Happy Dietitian Day! Today I want to give a big shout out to all my dietitian colleagues, mentors, and dietitians-to-be. From making a difference in patients’ lives to publishing kick ass books to providing valuable information over social media, I’m proud to be part of such an awesome profession doing so many great things.
But I think there are a lot of misconceptions about dietitians, so today I wanted to take the time to talk about some of the common ones that I’m aware of. Keep in mind I’m basing what I say off of the dietitians that I have worked closely with – so while many of these misconceptions are in fact untrue, I can’t speak for all dietitians! But in general, these are the things that dietitians are NOT:
Uptight, old-fashioned know it alls
With today’s prevalence of nutritionists and alternative health practitioners, I think dietitians have gained a reputation as being the less hip, outdated professionals. And unfairly so. Yes, we’re sticklers for science-backed nutrition, which means we won’t be telling you to eat certain foods to detox your liver or to eat goji berries every day to become super human. But lots of dietitians are still very in tune with the current food trends and love green smoothies, hemp hearts, coconut, and all those other fad foods just as much as the next hippie.
Meal plan makers
Most dietitians don’t do the meal plan thing. Meal plans feel very temporary, but our goal is to help you make healthy eating a part of your life in a realistic and long-term way. So instead of a strict meal plan, we like to help you come up with a way of healthy eating that is based off what you already do – but with just small changes at a time to make it healthier!
Food guide pushers
I can guarantee you that all dietitians were taught to base our recommendations off the food guide in our nutrition education. But I think many of us realize that people don’t want to come see a dietitian and be lectured about the food guide. I also think a lot of dietitians have moved to a more flexible view of eating. I’m still a fan of a way of eating that includes all four food groups, but I think this can look different for different people and may not necessarily fit within the food guide recommendations.

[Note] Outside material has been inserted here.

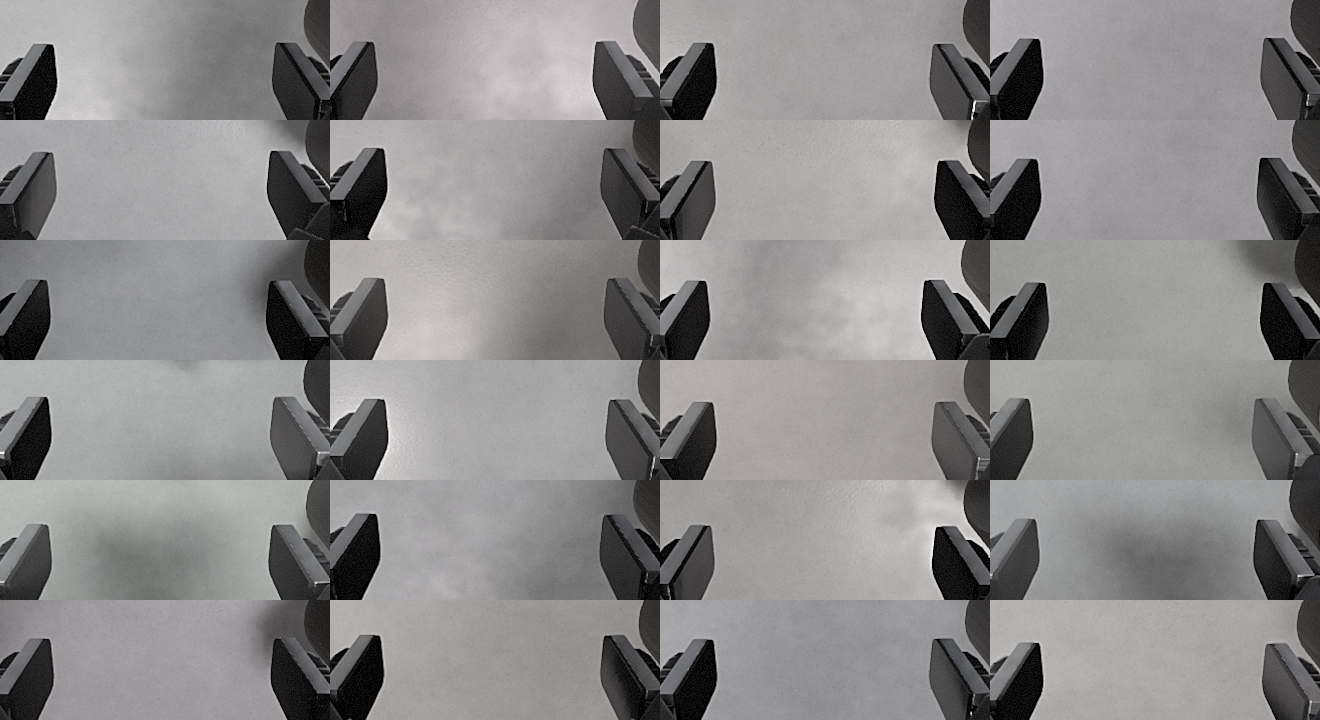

In the past, dietitians recommended low fat diets based on the research at the time. But research has changed, and so have our recommendations. I know a lot of dietitians, including myself, shudder at the idea of recommending low fat peanut butter or fat-free salad dressing. Most dietitians I know today are advocates of eating real, less processed foods, including healthy fats like fish, nuts, avocado, vegetable oils, and even dairy fat.
Although there is some overlap, we are two different professions with different educational backgrounds, standards, and approaches. Check out this great article about the difference between dietitians and nutritionists written by fellow dietitian Doug Cook.
Knowledgeable about everything
Often dietitians start to specialize in one area in their career. During my internship I attended a presentation on pediatric nutrition by a couple of dietitians, and they admitted that they’d been working in pediatrics for so long that they often aren’t up to speed on current recommendations for adults! Likewise I’ve never worked in renal nutrition, so I’m a bit shaky in that area. Nutrition is a vast field, so if you have a very specific question about an area we’re not familiar with, we may not know the answer right off the bat. But we often know where to find science-backed answers for you!
All the same
Like I just said, dietitians cover a broad spectrum. Some work in hospitals, others in private counselling. Some are passionate about cooking, others don’t really enjoy it. Some prefer to just talk food, others like to delve more into your emotions and feelings surrounding food. Some specialize in sports nutrition, others work in geriatric nutrition. We all have slight different skills, approaches, and expertise. But no matter what, dietitians are all a reliable source of nutrition information that you can trust!
Dietitians – what misconceptions do you hear about our profession? Non-dietitians – did this post change any of your perceptions?